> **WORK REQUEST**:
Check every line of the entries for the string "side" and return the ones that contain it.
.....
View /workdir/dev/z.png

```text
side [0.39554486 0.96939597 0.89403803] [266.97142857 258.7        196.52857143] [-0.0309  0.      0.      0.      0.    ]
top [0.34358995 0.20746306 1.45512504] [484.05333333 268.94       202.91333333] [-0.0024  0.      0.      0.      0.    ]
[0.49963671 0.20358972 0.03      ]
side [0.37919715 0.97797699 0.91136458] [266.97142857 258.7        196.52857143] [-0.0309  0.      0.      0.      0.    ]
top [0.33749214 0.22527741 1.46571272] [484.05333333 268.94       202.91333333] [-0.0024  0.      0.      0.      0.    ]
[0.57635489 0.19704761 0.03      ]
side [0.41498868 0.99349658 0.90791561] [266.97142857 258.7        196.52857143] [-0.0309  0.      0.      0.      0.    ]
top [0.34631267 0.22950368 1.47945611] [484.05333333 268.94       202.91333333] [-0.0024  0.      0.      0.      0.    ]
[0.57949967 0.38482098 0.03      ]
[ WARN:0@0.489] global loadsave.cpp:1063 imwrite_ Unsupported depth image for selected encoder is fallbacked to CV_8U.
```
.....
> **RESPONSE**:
side [0.39554486 0.96939597 0.89403803] [266.97142857 258.7        196.52857143] [-0.0309  0.      0.      0.      0.    ]
side [0.37919715 0.97797699 0.91136458] [266.97142857 258.7        196.52857143] [-0.0309  0.      0.      0.      0.    ]
side [0.41498868 0.99349658 0.90791561] [266.97142857 258.7        196.52857143] [-0.0309  0.      0.      0.      0.    ]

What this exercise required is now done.